Battle Looms over Cuts in Federal Programs
DEBBIE ELLIOTT, host:
Here's a closer look at another Washington story. President Bush sent a nearly 2.8 trillion dollar budget to Congress this week. It's his budget blueprint for 2007 and Congress will have at it over the coming months. NPR's David Greene reports that if the past is any guide, Congress is likely to restore many of the federal programs Mr. Bush wants cut.
DAVID GREENE reporting:
Slashing federal programs. It may not sound like the most popular exercise, but President Bush, who prides himself on being a champion of fiscal restraint, has been boasting about eliminating or reducing federal discretionary programs next year. Those are the smaller initiatives apart from the big entitlements like Medicare. In New Hampshire this week, he offered one example. He said he wants the Department of Energy to scrap a program designed to help energy companies locate natural gas.
President GEORGE W. BUSH: It sounds good. Somebody thought of it, you know, if you had a good title to the bill, but it's not delivering results. The private sector has got better incentives to provide natural gas for you. It's called price. Not the federal government's program.
(Soundbite of applause)
GREENE: A hundred and forty-one programs are on Mr. Bush's chopping block. The majority were there last year as well and survived. Alice Rivlin, who was budget director under President Bill Clinton, says programs have enormous staying power.
Ms. ALICE RIVLIN (Former Director, Office of Management and Budget): Safe and drug-free schools was one of our candidates for elimination. It's one of the Bush Administration's. It's still there. And I think it's very hard to get rid of programs, just on the grounds that they quote don't work.
GREENE: Still, Mr. Bush was able to squeeze out $6.5 billion in savings last year. To give that some context, that would fund the wars in Iraq and Afghanistan for about a month. In his new 2007 budget, one of the programs targeted is Gear Up. It's a Department of Education initiative to help low-income students get to college. White House budget documents say the $300 million program has shown no data to prove it's fulfilling its long-term mission.
Mr. HECTOR GARZA (President, National Council for Community and Educational Partnerships): I do not accept the argument that there are no data when I can show them the data.
GREENE: That's Hector Garza, he's president of the National Council for Community and Education Partnerships, a non-profit that helps communities win Gear Up grants. He said he was baffled when the President tried to cut the program last year. Gear Up, Garza says, helps Mr. Bush meet one of his goals, raising education standards for low-income minority students. But Garza says he's not worried. Advocates of the program, he says, learned last year how to survive the budget ax.

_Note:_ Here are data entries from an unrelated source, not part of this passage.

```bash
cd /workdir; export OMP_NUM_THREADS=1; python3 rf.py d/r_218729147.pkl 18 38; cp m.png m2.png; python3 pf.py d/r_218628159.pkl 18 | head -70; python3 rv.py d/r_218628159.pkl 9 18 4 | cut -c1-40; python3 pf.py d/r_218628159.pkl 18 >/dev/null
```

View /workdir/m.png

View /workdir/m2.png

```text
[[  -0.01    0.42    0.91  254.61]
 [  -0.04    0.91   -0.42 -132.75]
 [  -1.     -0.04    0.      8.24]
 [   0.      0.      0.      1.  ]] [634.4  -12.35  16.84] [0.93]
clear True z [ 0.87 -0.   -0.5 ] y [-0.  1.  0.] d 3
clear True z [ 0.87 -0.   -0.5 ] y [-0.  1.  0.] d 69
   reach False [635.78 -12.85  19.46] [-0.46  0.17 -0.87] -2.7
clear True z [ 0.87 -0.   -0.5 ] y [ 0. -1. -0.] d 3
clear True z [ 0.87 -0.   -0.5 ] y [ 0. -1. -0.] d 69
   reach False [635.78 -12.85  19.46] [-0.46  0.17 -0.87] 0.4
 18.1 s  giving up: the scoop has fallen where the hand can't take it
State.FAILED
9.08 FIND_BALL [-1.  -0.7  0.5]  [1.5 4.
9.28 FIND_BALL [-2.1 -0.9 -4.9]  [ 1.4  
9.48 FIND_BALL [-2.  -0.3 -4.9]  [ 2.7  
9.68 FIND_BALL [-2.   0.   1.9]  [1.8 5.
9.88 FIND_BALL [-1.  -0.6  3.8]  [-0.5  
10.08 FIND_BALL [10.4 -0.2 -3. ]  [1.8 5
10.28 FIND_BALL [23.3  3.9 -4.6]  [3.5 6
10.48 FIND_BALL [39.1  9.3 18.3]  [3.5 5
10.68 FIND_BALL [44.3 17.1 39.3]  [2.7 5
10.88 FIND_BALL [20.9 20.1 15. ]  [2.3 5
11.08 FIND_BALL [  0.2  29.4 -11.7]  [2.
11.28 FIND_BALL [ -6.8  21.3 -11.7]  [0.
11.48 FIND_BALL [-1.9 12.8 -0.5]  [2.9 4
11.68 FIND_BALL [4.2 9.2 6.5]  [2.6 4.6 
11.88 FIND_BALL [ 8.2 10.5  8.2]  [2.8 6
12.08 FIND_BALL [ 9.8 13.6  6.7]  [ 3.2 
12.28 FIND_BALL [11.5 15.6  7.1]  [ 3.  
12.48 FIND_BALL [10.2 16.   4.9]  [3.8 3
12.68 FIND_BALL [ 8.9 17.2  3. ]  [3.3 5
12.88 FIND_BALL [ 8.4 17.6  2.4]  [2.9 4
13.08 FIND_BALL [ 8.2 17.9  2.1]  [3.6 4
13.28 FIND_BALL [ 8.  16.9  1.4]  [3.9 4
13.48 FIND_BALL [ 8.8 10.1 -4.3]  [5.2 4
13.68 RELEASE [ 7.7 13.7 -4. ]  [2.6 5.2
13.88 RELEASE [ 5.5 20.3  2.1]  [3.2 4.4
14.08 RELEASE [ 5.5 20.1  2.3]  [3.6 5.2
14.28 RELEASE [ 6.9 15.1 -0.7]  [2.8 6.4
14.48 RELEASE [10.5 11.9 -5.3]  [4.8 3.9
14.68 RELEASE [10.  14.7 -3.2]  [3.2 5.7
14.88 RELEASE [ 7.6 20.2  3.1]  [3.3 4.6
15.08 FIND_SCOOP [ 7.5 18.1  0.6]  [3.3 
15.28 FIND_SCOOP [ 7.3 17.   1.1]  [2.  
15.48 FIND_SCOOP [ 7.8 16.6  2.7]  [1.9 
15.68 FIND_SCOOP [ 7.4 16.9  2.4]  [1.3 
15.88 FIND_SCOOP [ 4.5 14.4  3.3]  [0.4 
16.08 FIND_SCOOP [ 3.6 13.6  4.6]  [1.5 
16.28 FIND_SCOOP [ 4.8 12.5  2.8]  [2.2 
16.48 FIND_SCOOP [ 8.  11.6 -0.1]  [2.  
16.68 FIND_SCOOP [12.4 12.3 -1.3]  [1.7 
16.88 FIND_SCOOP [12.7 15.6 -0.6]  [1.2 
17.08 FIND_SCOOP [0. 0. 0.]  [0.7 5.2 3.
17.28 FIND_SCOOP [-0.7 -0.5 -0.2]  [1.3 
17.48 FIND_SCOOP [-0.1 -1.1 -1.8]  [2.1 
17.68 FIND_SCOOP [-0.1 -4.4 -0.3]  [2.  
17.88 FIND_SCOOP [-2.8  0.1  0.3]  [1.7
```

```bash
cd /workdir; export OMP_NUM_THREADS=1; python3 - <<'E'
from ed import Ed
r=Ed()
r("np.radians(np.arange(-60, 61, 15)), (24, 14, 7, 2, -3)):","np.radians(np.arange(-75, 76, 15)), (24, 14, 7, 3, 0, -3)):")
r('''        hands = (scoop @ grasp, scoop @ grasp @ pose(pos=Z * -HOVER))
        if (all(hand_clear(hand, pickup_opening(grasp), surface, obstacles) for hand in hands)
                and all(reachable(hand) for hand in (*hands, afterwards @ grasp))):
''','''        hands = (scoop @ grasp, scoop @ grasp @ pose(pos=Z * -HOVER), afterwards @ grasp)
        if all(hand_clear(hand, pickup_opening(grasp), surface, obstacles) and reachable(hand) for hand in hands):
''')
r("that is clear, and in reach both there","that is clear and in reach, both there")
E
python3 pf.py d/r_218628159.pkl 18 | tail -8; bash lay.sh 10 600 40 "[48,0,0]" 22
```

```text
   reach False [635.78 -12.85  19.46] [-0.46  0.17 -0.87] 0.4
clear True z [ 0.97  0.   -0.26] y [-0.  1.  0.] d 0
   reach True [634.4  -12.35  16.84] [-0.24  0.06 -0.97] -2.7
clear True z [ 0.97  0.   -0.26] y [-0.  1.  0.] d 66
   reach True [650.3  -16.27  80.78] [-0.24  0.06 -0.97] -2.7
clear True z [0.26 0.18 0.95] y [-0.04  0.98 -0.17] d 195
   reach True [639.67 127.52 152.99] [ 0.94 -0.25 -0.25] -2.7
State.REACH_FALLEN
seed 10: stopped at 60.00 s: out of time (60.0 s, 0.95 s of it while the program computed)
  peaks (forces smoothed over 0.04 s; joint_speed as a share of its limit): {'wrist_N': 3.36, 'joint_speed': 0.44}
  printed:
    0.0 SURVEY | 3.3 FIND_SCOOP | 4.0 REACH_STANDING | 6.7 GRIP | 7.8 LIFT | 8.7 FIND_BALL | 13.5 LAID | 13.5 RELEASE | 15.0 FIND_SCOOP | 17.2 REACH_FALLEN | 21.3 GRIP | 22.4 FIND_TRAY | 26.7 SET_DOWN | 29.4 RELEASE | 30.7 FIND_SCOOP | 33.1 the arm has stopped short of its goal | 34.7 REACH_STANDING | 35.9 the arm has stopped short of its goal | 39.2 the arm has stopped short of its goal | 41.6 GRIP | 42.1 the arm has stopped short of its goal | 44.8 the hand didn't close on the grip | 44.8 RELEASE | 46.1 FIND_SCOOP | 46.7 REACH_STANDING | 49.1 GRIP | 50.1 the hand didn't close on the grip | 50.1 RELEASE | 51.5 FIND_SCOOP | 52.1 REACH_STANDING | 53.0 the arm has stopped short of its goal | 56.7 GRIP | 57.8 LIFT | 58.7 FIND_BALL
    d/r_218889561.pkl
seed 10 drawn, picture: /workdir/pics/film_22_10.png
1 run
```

Mr. GARZA: And once again, the switchboards at members of Congress are going to be flooded. Letters are going to be written. Students are going to be knocking at their door. Parents are going to be calling.
GREENE: Supporters of other targeted programs know the drill too. The Thurgood Marshall Legal Education Opportunity Program was on the list last year. So was the National Defense Tank Vessel Construction Program. James Capretta, a former budget official under Mr. Bush, who is now a fellow at the Brookings Institution, says presidents put together these lists in part to deliver a message.
Mr. JAMES CAPRETTA (Former Budget Official, Bush Administration): The general reaction usually is not the program dies, but it finds a way to get a little bit better. And that doesn't necessarily save us money, but it certainly helps, I think it helps the country.
GREENE: Mr. Bush boasts about saving $15 billion by eliminating or reducing programs. But this is an election year, a time when lawmakers are even more jittery about cutting things. And the President acknowledged in New Hampshire that lawmakers aren't about to just write his list into law.
President GEORGE W. BUSH: If it was that easy, government would be a breeze. Wouldn't it?
(Soundbite of laughter)
GREENE: David Greene, NPR News, Washington.